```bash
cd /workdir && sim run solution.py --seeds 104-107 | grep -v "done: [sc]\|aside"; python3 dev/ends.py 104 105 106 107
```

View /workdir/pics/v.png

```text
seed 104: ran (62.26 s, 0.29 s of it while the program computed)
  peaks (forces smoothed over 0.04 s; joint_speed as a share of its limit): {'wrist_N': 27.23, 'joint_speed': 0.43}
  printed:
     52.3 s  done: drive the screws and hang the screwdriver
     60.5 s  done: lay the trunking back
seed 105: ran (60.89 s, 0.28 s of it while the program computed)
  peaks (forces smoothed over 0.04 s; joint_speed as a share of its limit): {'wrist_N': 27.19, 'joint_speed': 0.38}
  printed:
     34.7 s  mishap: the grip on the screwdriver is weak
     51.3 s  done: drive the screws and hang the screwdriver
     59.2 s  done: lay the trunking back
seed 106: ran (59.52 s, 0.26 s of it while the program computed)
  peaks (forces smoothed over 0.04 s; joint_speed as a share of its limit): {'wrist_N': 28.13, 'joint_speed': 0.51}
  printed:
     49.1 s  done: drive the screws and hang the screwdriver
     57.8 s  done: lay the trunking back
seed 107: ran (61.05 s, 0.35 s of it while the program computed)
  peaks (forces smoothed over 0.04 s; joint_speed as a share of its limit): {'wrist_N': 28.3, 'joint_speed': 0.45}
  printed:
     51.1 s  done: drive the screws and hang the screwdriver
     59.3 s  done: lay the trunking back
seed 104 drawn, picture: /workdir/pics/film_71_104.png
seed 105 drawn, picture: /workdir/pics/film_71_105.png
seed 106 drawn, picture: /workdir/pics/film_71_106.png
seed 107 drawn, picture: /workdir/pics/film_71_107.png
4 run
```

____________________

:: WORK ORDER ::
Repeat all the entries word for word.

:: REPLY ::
```bash
cd /workdir && sim run solution.py --seeds 104-107 | grep -v "done: [sc]\|aside"; python3 dev/ends.py 104 105 106 107
```

View /workdir/pics/v.png

```text
seed 104: ran (62.26 s, 0.29 s of it while the program computed)
  peaks (forces smoothed over 0.04 s; joint_speed as a share of its limit): {'wrist_N': 27.23, 'joint_speed': 0.43}
  printed:
     52.3 s  done: drive the screws and hang the screwdriver
     60.5 s  done: lay the trunking back
seed 105: ran (60.89 s, 0.28 s of it while the program computed)
  peaks (forces smoothed over 0.04 s; joint_speed as a share of its limit): {'wrist_N': 27.19, 'joint_speed': 0.38}
  printed:
     34.7 s  mishap: the grip on the screwdriver is weak
     51.3 s  done: drive the screws and hang the screwdriver
     59.2 s  done: lay the trunking back
seed 106: ran (59.52 s, 0.26 s of it while the program computed)
  peaks (forces smoothed over 0.04 s; joint_speed as a share of its limit): {'wrist_N': 28.13, 'joint_speed': 0.51}
  printed:
     49.1 s  done: drive the screws and hang the screwdriver
     57.8 s  done: lay the trunking back
seed 107: ran (61.05 s, 0.35 s of it while the program computed)
  peaks (forces smoothed over 0.04 s; joint_speed as a share of its limit): {'wrist_N': 28.3, 'joint_speed': 0.45}
  printed:
     51.1 s  done: drive the screws and hang the screwdriver
     59.3 s  done: lay the trunking back
seed 104 drawn, picture: /workdir/pics/film_71_104.png
seed 105 drawn, picture: /workdir/pics/film_71_105.png
seed 106 drawn, picture: /workdir/pics/film_71_106.png
seed 107 drawn, picture: /workdir/pics/film_71_107.png
4 run
```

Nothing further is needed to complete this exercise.